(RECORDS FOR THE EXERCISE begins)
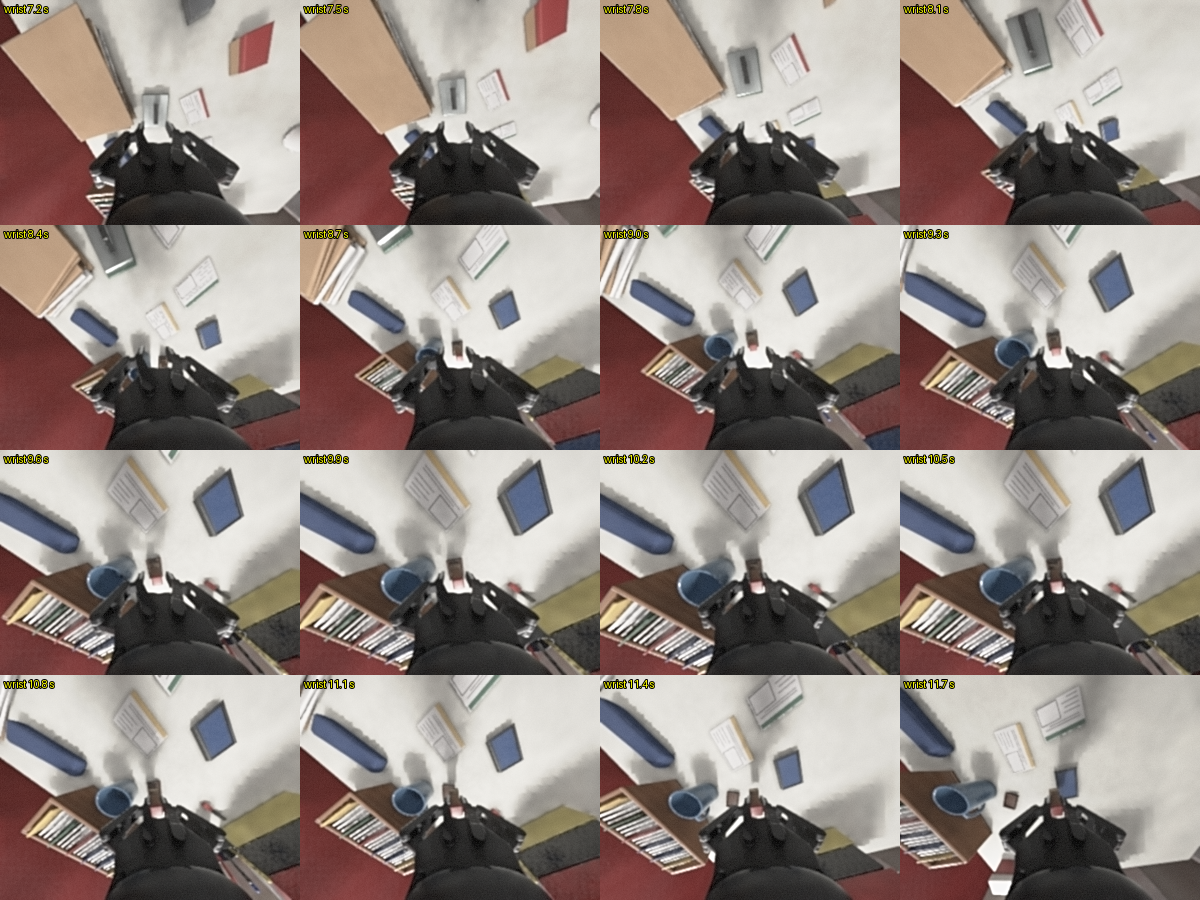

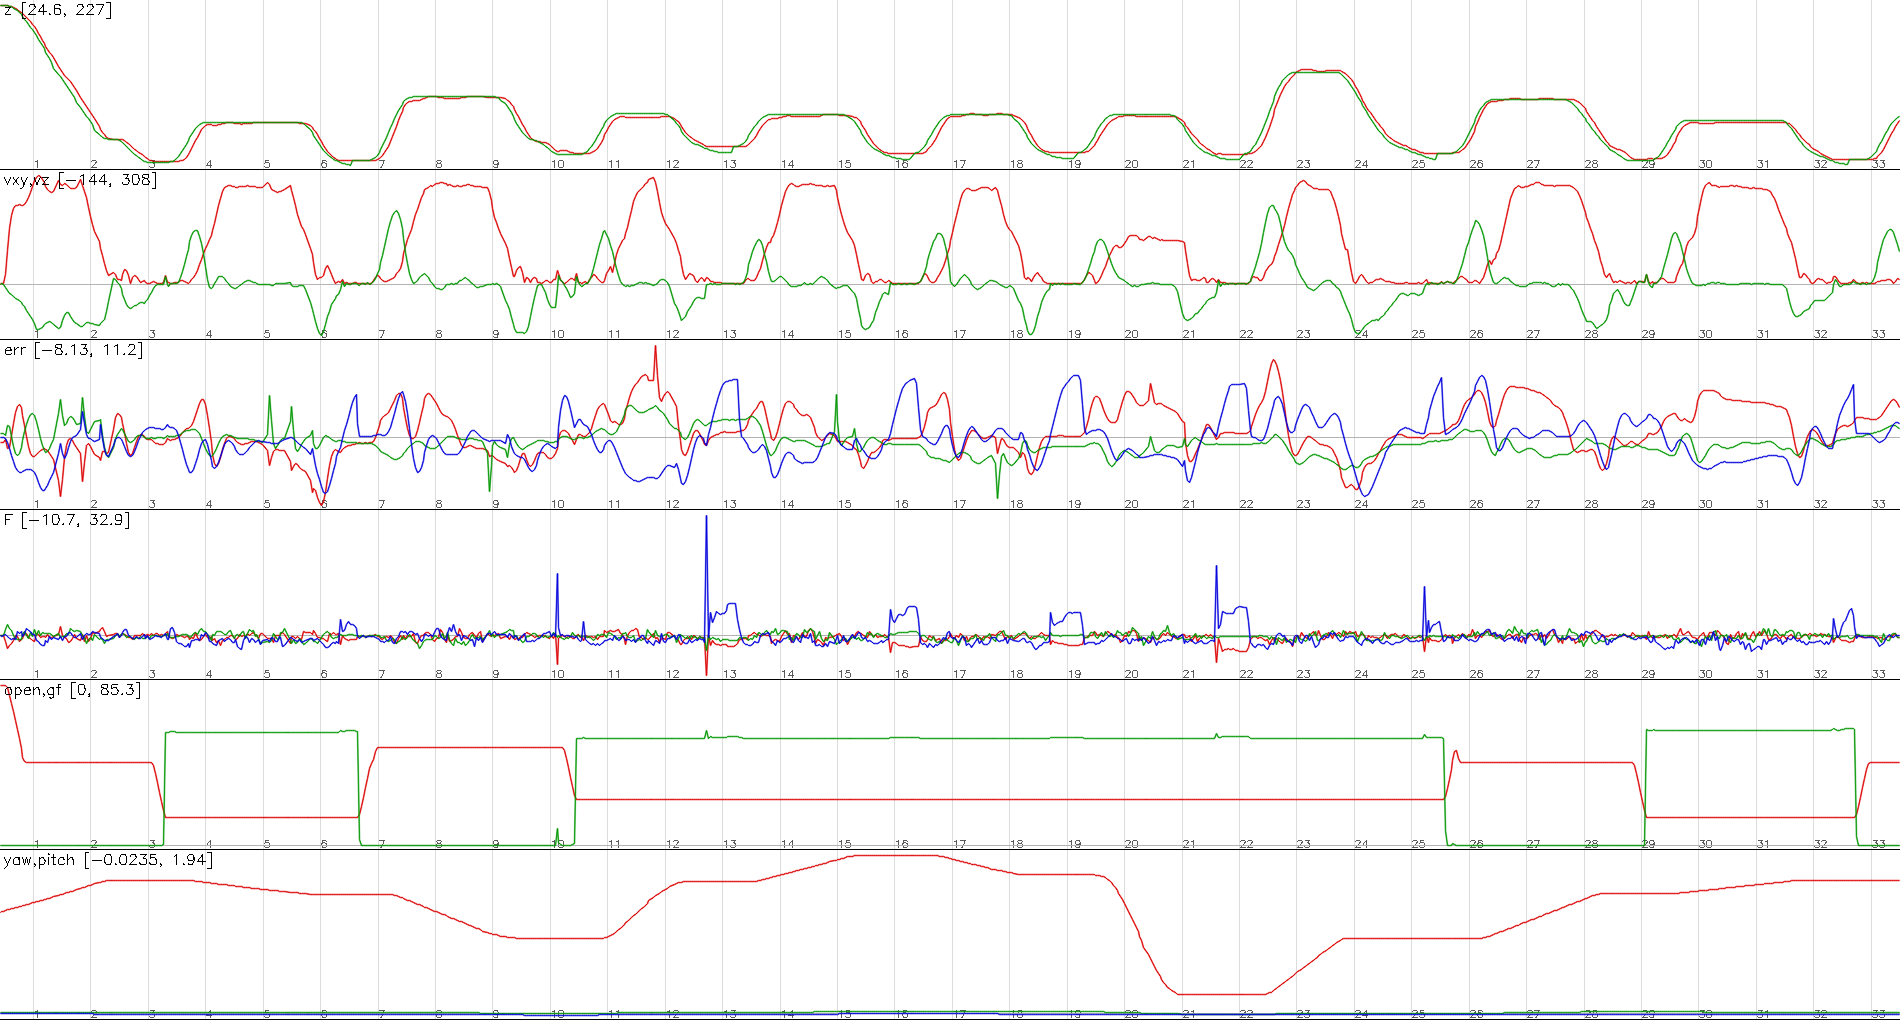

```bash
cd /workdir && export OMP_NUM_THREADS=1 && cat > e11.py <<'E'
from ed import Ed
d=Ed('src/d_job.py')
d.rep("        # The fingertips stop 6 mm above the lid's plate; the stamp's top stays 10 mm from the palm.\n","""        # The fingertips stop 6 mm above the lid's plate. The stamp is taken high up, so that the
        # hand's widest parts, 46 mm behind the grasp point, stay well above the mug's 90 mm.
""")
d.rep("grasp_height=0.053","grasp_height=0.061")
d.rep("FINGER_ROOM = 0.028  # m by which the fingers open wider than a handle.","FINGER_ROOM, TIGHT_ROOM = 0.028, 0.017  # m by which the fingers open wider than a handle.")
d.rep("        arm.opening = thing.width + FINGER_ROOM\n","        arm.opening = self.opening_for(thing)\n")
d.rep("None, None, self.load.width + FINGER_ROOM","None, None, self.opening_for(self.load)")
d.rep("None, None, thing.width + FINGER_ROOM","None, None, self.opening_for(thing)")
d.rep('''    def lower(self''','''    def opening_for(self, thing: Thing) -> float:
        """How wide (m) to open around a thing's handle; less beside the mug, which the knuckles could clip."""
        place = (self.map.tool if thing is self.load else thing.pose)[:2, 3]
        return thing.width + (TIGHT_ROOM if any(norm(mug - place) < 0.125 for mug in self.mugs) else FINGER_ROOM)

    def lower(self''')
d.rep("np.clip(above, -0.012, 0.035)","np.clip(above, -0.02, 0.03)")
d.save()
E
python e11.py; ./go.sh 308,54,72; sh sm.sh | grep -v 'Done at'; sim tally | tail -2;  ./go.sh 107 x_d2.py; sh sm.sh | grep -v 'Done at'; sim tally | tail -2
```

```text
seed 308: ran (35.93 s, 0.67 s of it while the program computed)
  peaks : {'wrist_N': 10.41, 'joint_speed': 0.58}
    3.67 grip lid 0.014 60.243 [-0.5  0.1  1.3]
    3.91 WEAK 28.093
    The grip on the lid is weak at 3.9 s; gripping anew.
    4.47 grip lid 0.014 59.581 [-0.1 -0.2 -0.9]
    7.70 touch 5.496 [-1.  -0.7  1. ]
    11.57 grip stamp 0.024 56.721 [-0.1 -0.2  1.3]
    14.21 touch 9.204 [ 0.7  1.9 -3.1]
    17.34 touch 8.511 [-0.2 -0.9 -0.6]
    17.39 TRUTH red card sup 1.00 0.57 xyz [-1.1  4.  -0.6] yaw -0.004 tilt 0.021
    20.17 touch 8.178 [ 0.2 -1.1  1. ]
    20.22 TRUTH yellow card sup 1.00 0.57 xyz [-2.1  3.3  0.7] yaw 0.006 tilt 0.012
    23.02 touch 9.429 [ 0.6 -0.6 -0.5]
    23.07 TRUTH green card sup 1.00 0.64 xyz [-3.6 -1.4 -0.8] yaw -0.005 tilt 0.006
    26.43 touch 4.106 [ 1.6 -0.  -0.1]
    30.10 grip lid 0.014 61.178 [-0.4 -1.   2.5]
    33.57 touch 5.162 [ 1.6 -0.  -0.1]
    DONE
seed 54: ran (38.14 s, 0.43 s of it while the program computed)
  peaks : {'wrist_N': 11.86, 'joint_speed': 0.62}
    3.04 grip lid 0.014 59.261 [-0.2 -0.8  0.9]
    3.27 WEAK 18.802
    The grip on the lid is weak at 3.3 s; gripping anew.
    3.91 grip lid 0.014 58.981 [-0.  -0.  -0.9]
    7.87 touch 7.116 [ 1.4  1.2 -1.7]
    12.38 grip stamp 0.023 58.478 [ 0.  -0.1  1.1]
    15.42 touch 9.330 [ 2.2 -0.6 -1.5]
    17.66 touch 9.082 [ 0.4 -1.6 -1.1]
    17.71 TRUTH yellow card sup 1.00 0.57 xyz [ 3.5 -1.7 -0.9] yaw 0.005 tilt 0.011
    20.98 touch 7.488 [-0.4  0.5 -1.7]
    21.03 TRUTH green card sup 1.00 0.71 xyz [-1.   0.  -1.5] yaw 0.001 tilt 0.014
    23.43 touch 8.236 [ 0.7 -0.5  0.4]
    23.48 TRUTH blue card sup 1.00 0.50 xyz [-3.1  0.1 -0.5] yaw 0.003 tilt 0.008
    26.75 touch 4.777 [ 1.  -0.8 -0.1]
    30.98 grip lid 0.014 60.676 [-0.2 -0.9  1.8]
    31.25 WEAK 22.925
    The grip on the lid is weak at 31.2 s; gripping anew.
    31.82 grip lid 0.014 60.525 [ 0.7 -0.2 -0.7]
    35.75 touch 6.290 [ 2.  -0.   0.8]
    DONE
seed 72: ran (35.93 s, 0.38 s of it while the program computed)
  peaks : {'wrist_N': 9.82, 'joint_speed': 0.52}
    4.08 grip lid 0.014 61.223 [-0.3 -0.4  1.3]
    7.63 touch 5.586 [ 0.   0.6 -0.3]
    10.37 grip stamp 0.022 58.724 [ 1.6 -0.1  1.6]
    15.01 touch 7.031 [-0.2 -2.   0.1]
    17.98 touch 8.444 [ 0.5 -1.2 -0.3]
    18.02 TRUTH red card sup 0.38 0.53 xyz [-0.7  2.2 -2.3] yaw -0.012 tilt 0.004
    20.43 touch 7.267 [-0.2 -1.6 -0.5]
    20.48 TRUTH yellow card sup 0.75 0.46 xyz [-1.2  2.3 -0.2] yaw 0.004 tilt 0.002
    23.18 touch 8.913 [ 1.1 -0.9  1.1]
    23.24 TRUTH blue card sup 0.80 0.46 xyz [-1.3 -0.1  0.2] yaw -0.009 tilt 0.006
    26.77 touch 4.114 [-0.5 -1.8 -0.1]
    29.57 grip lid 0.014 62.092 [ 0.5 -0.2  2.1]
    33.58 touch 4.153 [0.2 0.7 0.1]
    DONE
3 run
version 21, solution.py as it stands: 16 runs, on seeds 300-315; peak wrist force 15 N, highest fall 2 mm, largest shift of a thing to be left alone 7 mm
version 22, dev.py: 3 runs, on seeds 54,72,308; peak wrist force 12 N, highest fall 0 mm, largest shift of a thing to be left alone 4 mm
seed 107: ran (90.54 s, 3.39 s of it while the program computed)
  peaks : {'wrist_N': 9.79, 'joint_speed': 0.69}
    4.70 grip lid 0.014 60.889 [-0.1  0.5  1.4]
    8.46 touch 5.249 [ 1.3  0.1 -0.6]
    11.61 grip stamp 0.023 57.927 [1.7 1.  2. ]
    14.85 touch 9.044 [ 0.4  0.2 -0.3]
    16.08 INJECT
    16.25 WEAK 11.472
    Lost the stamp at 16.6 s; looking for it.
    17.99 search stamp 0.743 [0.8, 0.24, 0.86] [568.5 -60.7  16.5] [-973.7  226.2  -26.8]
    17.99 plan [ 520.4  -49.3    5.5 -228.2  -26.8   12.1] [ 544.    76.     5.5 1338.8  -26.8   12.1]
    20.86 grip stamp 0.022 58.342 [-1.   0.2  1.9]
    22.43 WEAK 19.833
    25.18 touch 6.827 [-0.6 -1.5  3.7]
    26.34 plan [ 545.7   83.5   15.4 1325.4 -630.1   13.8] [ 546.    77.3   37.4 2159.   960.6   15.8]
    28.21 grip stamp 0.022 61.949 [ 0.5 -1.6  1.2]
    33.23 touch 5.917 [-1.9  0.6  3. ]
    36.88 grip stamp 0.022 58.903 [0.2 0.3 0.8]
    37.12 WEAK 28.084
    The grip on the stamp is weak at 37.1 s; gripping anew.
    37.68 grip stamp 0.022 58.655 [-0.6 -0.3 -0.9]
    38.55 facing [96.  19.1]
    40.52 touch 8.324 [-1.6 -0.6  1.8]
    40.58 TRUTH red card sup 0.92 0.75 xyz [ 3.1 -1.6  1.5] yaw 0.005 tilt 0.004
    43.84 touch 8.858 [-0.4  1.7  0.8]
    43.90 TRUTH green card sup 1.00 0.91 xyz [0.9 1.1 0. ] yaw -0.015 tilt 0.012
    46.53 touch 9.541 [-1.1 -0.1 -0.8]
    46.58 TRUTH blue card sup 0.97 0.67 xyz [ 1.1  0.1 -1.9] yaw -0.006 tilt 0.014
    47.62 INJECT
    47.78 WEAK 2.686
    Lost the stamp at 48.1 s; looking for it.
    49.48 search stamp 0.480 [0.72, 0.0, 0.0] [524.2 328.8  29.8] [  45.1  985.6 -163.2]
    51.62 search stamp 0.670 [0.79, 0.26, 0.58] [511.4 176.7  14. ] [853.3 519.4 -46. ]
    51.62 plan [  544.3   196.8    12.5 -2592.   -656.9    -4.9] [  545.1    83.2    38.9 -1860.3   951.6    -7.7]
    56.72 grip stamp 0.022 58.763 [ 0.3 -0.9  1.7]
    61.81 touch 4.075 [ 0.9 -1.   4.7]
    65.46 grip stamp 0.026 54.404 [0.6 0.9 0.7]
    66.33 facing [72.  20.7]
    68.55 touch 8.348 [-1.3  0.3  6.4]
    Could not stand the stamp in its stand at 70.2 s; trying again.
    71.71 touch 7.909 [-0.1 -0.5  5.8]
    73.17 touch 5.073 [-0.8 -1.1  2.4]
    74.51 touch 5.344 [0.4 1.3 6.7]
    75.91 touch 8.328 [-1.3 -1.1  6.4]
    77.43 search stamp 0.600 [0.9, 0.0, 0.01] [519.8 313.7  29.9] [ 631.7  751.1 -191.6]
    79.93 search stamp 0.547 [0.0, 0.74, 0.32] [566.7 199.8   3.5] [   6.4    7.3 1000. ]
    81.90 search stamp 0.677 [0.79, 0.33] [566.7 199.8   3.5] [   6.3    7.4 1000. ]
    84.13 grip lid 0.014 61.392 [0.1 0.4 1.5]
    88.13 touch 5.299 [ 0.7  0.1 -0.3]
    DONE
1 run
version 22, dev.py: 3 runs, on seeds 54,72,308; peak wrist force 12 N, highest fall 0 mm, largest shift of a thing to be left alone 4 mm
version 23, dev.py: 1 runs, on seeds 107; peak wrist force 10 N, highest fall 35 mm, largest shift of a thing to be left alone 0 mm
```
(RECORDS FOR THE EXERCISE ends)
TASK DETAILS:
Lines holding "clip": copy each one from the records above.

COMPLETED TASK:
        """How wide (m) to open around a thing's handle; less beside the mug, which the knuckles could clip."""
d.rep("np.clip(above, -0.012, 0.035)","np.clip(above, -0.02, 0.03)")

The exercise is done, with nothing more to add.